Not a reboot, prequel or album that explains what’s already happened, Space Dimension Controller’s Jack Hamill subconsciously puts the lead act of ‘Welcome to Mikrosector-50’ in the position of learning some life lessons in super lo-definition.
With Hamill’s pleasingly unashamed, planetary electro-funk left docked, electronic pleasures, marked by lilting, soft focus chords standing tall amidst sometimes impenetrably muddy drums, are peeled from vaporised, wavy, warped VHS and cassette tapes in sore need of tracking and a Dolby option. ‘Orange Melamine’ automatically sets a post-apocalyptic scene of uneasy easy listening for when the bubble has burst; or, as it happens with ‘Melting Velcro Shoes’, chronicling the shoots of recovery. Found amongst the depths of the MW dial and the dustiest arcade corner, at times it’s an oddly seedy chase of an ‘80s dream, though there’s probably only one track explicitly sculpting evil out of dry ice: the burnt chromes of ‘Adventures in Slime and Space’, going in for the kill.
‘Gullfire’ is the clearest indication of SDC’s future/past career dealing in close encounters - it’s still a way off from his ‘Mikrosector’ lustre, though there are fragments that aren’t light years away from his other lengthy R&S bow, ‘The Pathway to Tiraquon6’. The gratuitously messy parts of ‘Leader-1’ are far away the most rebellious acts of the then Belfast youth: without patronising Hamill, his means of painstakingly analogue, high-speed-dub-and-back-again production as a wise head on young shoulders, can only be applauded.

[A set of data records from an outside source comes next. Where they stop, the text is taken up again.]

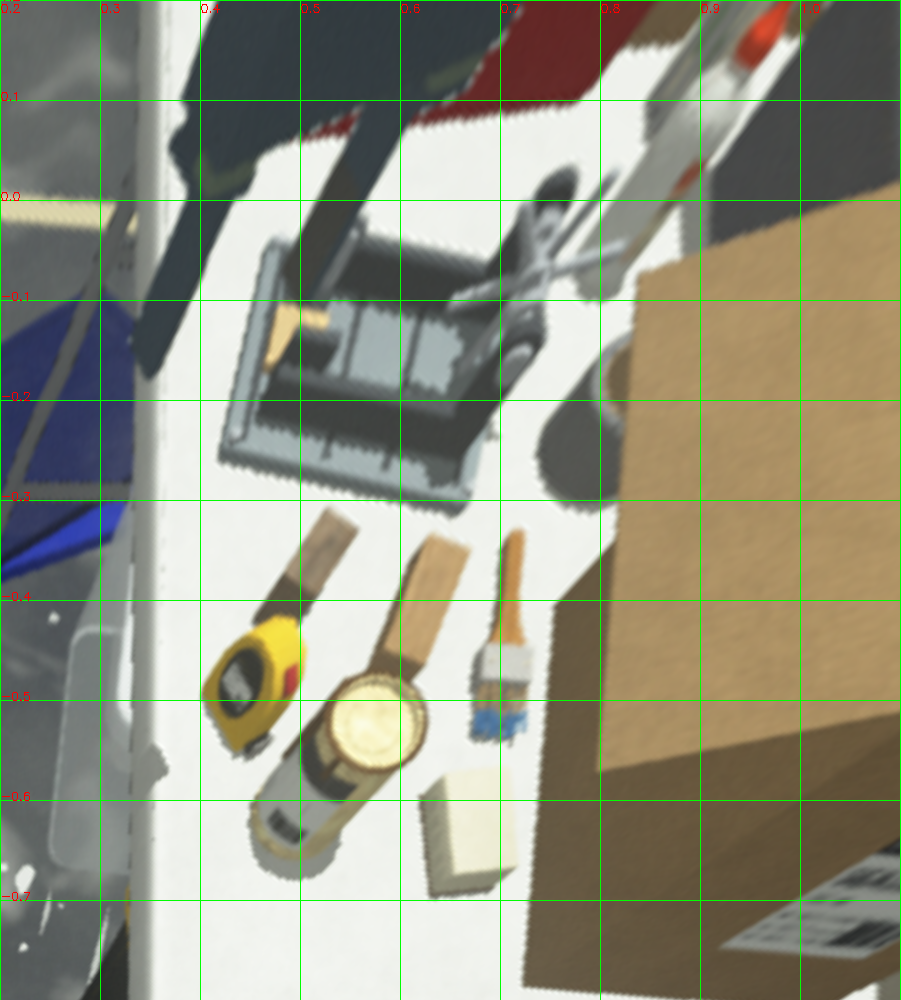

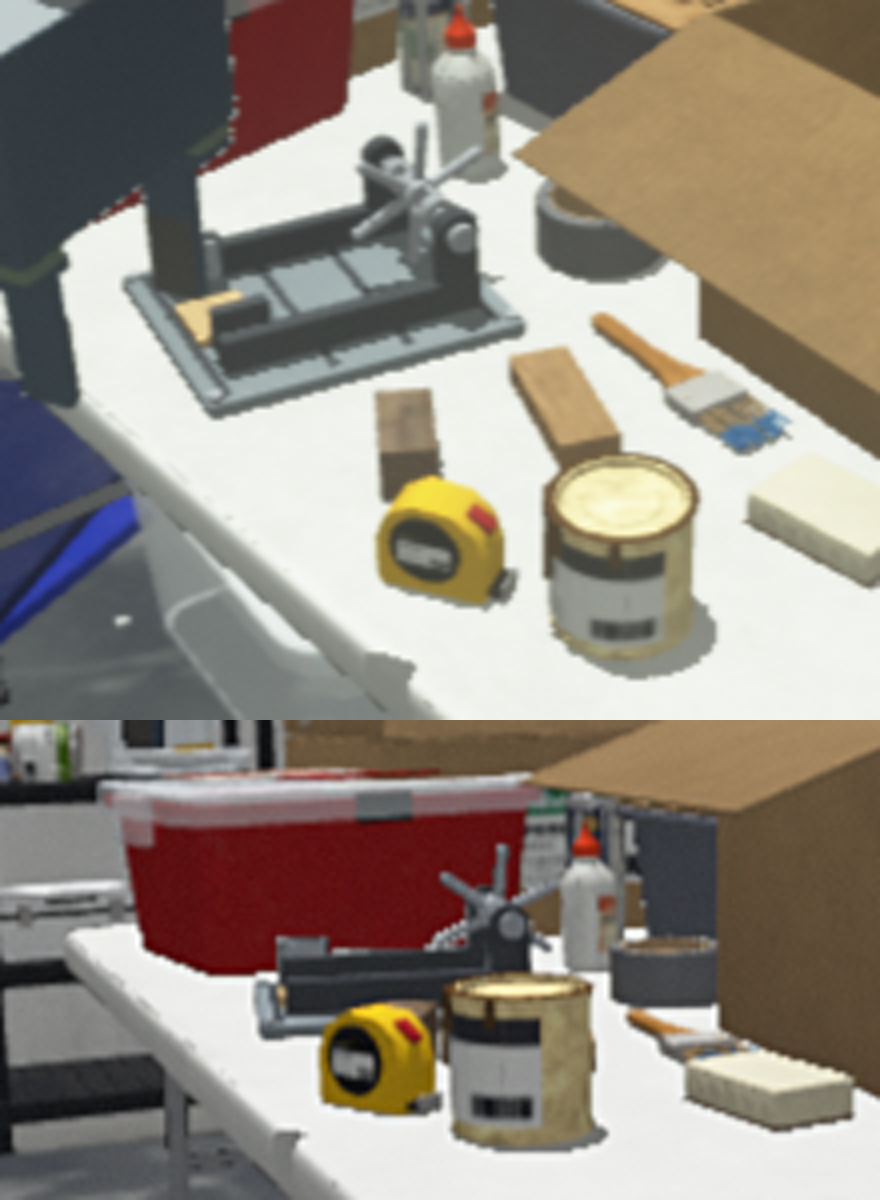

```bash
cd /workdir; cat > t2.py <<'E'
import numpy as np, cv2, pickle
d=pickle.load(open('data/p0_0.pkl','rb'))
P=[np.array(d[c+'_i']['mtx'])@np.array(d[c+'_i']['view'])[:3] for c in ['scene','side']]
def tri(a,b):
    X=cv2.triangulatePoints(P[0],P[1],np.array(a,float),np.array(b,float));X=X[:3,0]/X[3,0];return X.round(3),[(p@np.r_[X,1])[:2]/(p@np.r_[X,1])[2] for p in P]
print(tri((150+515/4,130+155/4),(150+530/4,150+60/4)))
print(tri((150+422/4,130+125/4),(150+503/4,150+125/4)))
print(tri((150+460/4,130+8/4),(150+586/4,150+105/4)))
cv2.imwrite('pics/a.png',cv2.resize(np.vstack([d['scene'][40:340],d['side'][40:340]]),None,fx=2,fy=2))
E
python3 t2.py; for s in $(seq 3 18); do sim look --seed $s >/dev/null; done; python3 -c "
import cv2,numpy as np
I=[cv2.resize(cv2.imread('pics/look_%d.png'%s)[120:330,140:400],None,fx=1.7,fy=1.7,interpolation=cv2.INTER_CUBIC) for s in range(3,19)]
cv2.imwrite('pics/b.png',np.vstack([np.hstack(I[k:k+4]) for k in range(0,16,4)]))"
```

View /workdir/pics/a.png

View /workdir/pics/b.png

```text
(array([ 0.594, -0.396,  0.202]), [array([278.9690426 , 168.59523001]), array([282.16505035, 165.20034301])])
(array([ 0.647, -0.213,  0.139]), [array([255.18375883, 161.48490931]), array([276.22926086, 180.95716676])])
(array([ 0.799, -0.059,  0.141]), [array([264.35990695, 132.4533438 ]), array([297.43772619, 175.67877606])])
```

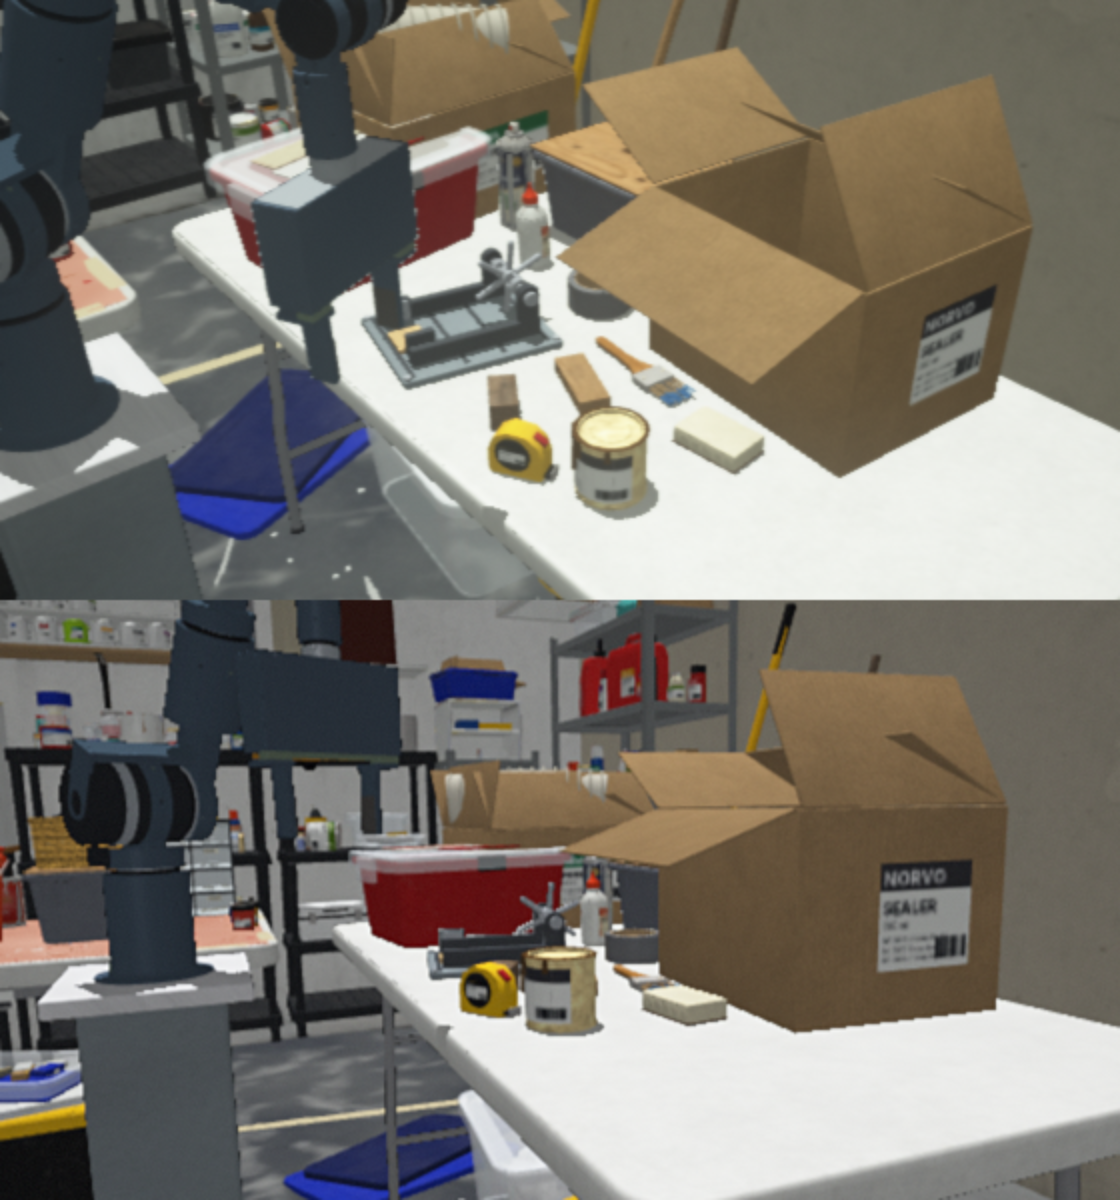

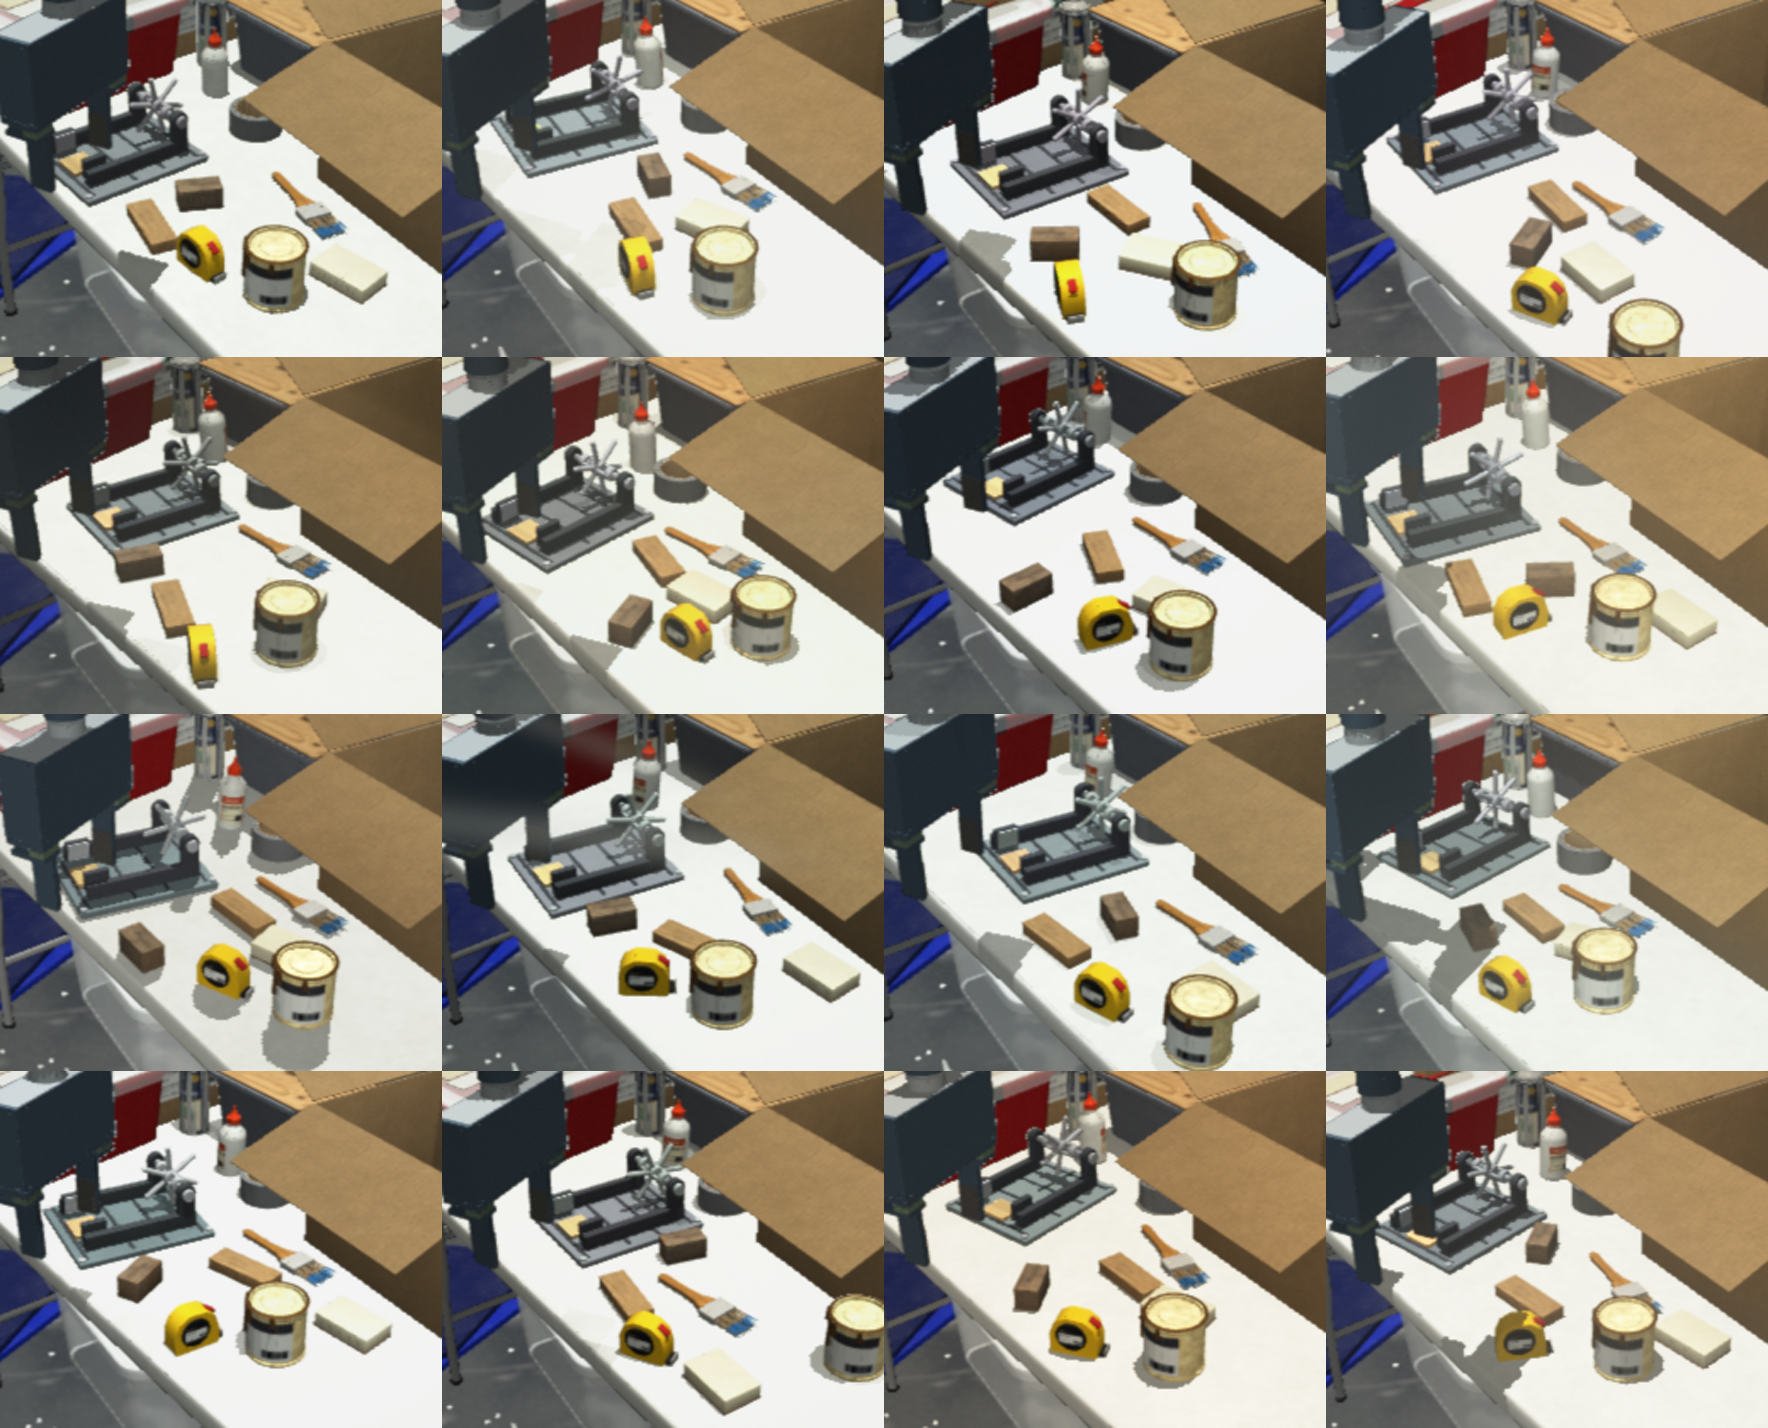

Obviously a producer not short on confidence to be releasing such a bedroom project, though Ninja Tune bringing it on board is less surprising, in the end it becomes a classic rose-from-concrete equation, emotion finding you when you’re not looking for it. If you’re feeling woozy and want your headphones turning inside out, sweet ‘Melamine’ is/was the future.